★ ★ ★ ☆ ☆
This latest real-life retelling makes it a genre hat-trick
for the Peter Berg-Mark Wahlberg duet, though the formula is showing signs of
wear. Wahlberg stars as a composite character cop, Tommy Saunders, caught up in
the events of the Boston Marathon bombings of 2013 and the subsequent manhunt.
I’ve so far held Berg in very high esteem after the
eye-gouging nihilism of Lone Survivor and
tragic visual mastery of Deepwater Horizon,
though the latter’s script issues have begun to take deeper root: Patriots Day tends to fall a tad on the flag-waving
side. It may entirely depend on where you draw the line between solidarity and jingoism,
but I think the film is at least somewhat self-aware enough to avoid such a
potentially divisive realm of thinking. A
steely Kevin Bacon plays FBI agent Richard DesLauriers, who impresses upon
everyone the dangers of even indirectly mentioning the terrorist’s chosen faith
in the immediate aftermath. As the attackers were not suicide bombers but
remained at large for several days, this danger is doubly felt.
The film is equally conscious about the inherent coldness of
situational recreations, which emerged as a necessity from day one – many felt
the decision to make the film so swiftly following the tragedy was a step too
far. As the mouthpiece for this disgust, Saunders is the only one to display
signs of protest at when a reconstruction of the scene is required for forensic
analysis, mere hours after the first blast.

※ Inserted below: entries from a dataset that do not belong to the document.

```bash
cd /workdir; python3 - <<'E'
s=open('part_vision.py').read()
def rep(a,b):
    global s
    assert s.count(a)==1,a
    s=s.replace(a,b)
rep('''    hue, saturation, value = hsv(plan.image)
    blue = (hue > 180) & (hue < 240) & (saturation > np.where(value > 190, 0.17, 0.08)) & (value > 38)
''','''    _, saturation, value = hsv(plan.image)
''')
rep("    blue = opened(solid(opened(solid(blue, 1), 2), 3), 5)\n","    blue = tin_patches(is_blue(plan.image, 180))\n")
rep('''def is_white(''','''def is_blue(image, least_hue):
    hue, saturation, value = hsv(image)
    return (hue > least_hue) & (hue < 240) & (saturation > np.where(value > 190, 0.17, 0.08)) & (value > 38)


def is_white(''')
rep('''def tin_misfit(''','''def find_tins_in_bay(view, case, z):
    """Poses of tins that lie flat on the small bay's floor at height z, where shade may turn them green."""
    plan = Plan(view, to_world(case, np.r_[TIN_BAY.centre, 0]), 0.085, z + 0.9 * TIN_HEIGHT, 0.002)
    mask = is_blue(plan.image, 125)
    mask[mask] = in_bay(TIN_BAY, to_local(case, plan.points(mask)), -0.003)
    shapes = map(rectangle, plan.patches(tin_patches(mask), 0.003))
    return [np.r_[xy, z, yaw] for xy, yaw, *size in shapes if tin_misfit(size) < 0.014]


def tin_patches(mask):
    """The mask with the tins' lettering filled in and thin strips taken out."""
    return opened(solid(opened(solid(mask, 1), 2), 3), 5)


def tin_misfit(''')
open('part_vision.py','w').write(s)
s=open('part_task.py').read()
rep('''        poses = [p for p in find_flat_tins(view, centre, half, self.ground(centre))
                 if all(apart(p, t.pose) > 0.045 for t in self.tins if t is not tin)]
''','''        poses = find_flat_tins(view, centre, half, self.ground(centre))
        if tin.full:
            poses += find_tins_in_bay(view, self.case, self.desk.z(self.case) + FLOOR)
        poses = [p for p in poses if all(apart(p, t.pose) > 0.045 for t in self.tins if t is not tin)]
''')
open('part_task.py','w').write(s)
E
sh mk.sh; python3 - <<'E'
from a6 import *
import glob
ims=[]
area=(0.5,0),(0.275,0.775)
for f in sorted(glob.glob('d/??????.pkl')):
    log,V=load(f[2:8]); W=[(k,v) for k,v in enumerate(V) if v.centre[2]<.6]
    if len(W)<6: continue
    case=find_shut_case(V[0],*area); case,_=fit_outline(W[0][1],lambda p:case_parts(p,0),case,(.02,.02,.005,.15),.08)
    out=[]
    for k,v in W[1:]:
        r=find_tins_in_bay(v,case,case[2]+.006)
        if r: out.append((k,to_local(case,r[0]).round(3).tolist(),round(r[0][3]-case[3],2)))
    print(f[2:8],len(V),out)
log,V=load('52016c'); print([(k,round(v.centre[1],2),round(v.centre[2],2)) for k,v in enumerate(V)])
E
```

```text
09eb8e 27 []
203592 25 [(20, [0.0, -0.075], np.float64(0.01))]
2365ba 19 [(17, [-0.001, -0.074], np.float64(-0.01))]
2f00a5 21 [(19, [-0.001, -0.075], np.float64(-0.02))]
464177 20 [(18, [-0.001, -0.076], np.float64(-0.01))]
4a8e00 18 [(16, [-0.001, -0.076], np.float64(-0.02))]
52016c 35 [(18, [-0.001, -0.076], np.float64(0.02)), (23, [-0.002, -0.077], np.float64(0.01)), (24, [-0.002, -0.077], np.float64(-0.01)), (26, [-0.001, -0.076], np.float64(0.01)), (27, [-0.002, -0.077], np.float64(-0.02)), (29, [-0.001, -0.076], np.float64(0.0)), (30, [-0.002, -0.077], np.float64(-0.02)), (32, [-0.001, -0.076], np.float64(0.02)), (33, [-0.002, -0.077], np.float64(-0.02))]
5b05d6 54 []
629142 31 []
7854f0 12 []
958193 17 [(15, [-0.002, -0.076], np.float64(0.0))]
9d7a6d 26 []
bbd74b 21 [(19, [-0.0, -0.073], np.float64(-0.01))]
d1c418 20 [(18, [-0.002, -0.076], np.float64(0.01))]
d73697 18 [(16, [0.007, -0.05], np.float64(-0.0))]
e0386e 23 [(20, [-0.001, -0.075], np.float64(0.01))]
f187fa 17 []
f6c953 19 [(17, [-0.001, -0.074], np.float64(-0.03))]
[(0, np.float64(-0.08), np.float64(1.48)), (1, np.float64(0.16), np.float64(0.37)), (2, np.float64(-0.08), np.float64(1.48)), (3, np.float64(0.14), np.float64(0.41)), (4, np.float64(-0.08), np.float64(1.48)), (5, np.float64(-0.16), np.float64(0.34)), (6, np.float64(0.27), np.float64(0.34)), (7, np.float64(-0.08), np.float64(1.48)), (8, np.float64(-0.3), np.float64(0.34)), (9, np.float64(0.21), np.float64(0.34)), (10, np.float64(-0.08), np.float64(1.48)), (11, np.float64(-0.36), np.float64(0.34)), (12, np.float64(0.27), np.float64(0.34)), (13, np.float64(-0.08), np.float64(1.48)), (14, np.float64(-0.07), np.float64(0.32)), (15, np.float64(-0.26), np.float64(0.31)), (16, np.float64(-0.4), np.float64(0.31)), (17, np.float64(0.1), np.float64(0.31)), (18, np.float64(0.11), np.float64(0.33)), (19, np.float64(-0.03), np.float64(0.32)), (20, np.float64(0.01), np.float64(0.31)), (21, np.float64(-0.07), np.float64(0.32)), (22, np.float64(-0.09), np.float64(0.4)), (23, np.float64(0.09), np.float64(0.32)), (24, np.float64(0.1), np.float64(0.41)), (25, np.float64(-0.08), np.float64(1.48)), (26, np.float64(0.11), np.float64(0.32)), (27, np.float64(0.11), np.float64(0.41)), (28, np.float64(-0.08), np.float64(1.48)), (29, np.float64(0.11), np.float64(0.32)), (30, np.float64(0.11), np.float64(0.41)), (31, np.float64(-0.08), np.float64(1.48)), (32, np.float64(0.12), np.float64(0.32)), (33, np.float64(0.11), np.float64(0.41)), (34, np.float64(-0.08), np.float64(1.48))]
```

Wahlberg continues to shine as an everyman; though his
characters in Berg’s previous movies were based on actual people, they still
carried that sense of home-grown loyalty and indiscriminate anguish when their
respective worlds collapsed. Saunders is a fictional person, but feels as real as
Marcus Luttrell or Mike Williams, in dramatic contrast to the insufferable
science teacher from The Happening or
the beer-swigging dad in Transformers:
Age of Extinction. Berg’s realist style continues to extend to the
supporting faces on screen, too. Those introduced in various opening montages (a
love-struck young couple, a bright-eyed police officer, a Chinese student) are people
first, characters second.
Patriots Day takes
the shape of an epic thriller in lieu of a minute-by-minute playback, and (by
the very nature of how the events played out) occasionally feels stretched but
never overwrought. As the walls close in on the two perpetrators, it feels like
a long-gestating climax, for both the police forces and the audience. The finale
is respectful and satisfying, but the ‘Boston Strong’ coda emerges completely
from left-field. Up until the conclusion, Berg has never allowed displayed the city as a character
in itself, the preceding investigation solidly told but the huge array of
characters means there’s nothing like the burning urgency of Survivor nor Deepwater. Composer Steve Jablonsky is swapped out for Trent Reznor
and Atticus Ross, and the haunting Americana of his scores is sorely missed,
and endemic of what holds the film back from complete success. It’s a quality
effort, but the true emotional core is reduced to bookends.